Computer Upgrade Advice

PeterH92

Honorable
Aug 11, 2016
45
0
10,530
Hi, everyone I'm wanting to upgrade my PSU and my computer case I currently have the Ace Black 650W ATX Power Supply and the Vantage X11 Advanced X-Station case I'm just wondering what PSU and case I should go for my PC specs are below.

Thank You.

CPU: AMD FX-6300 Six-Core Processor.
CPU Cooler: AMD FX-6300 Stock Cooler.
PSU: Ace Black 650W ATX Power Supply.
RAM: Kingston HyperX Blu 16GB KHX1600C10D3/8GX.
Graphics Card: VTX3D HD 7750.
Hard Drive: WDC WD10EZEX-00BN5A0 ATA Device.
Motherboard: Gigabyte GA-78LMT-USB3 (rev. 4.1).
Case: Vantage X11 Advanced X-Station.


 
Solution
The 550W has plenty of power for this system.

To be sure for yourself, you google each major part (video card, CPU) with the letters "TDP" and you will see

CPU Thermal Design Power = 95 W
Video, 7750, 55W
Overclocking these two part might add another 50W if you go crazy on the CPU (with stock cooler).

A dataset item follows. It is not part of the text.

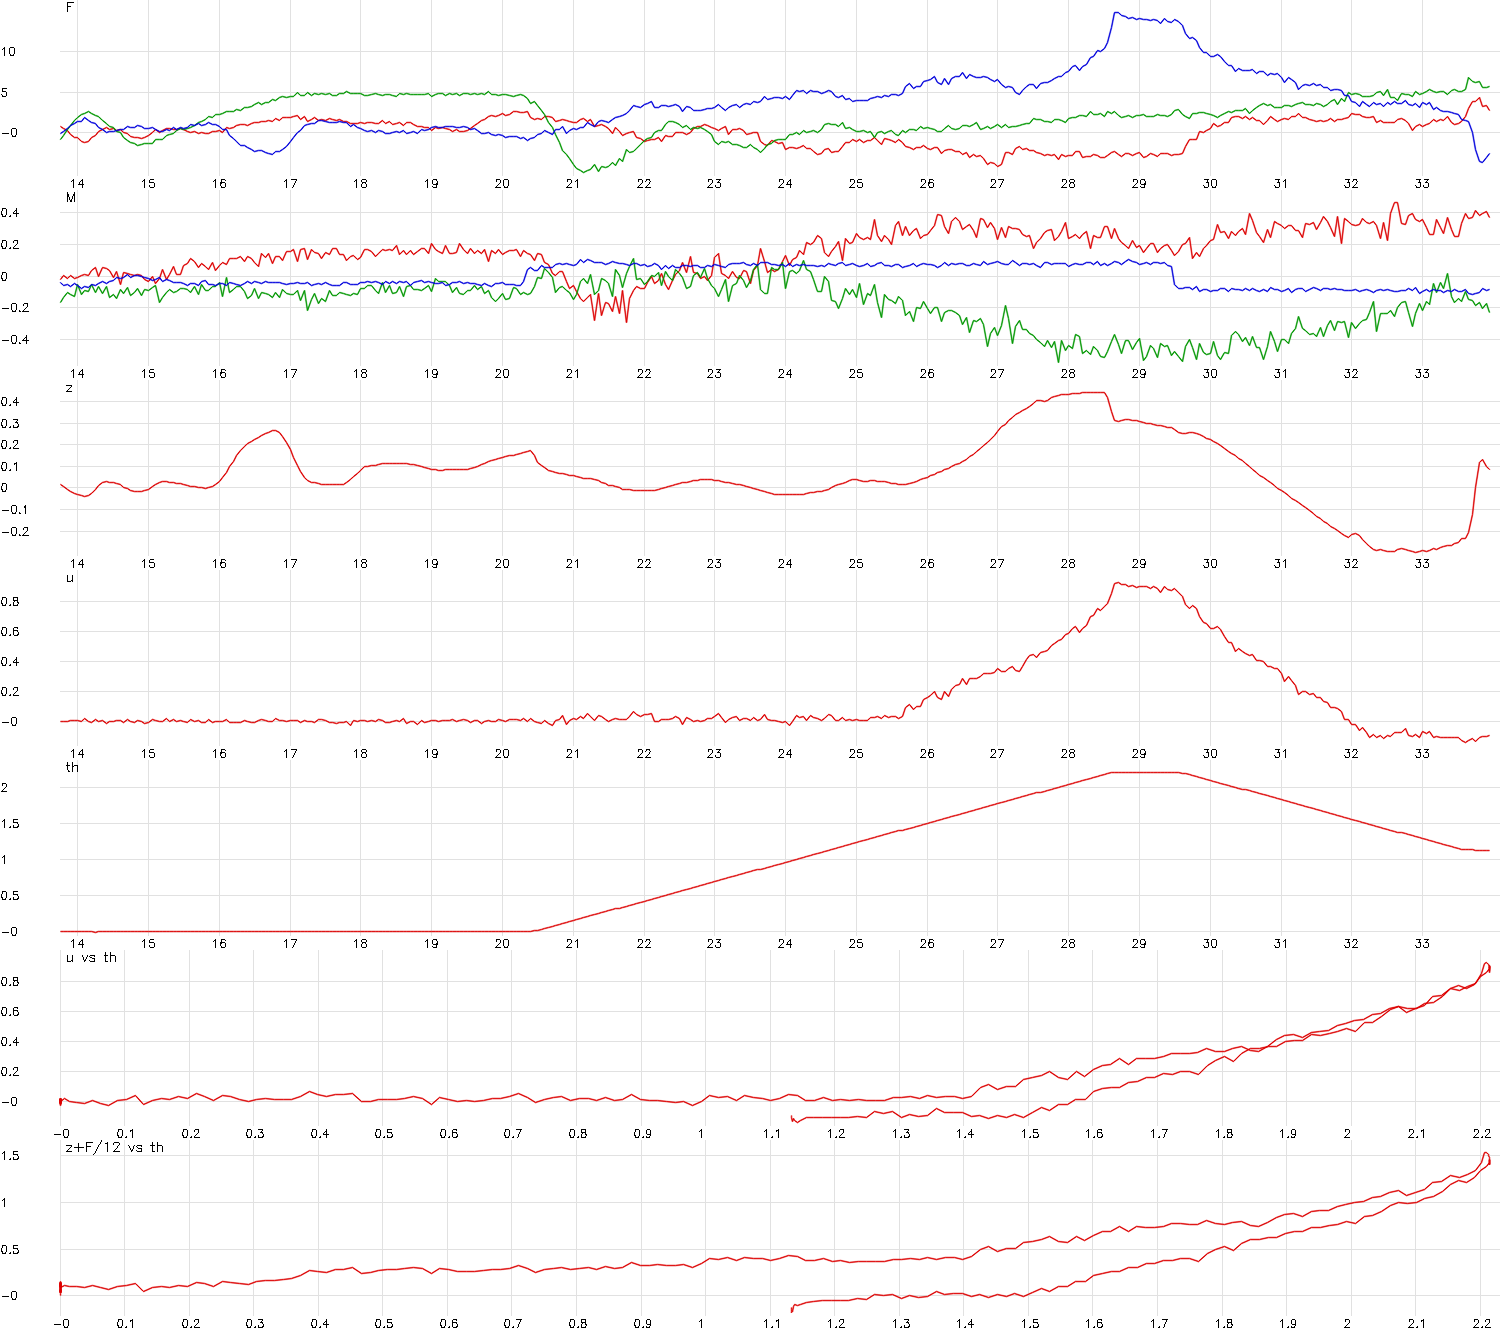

Add in about 50W for all the hard drives, etc and you have a MAX draw of about 200W. Typical gaming would be about 150W or less. A 350W PSU would work for this system, a 450 would give you plenty of headroom to add in a higher power video card. A 550 is not going to ever run more than 30% typical gaming, however all that means is that you get a bit less efficiency and a cool running PSU.

If you ever get wondering how much power...
power supply: for an active discussion post in the "component" section. Here is a list of power supplies ranked based on ability to deliver good clean power. http://www.tomshardware.com/forum/id-2547993/psu-tier-list.html Goto site http://www.hardwaresecrets.com/ and read a few of their power supply reviews, and you will never buy a junk PSU again. FWIW I now buy seasonic, used to buy antec, never had a problem with either.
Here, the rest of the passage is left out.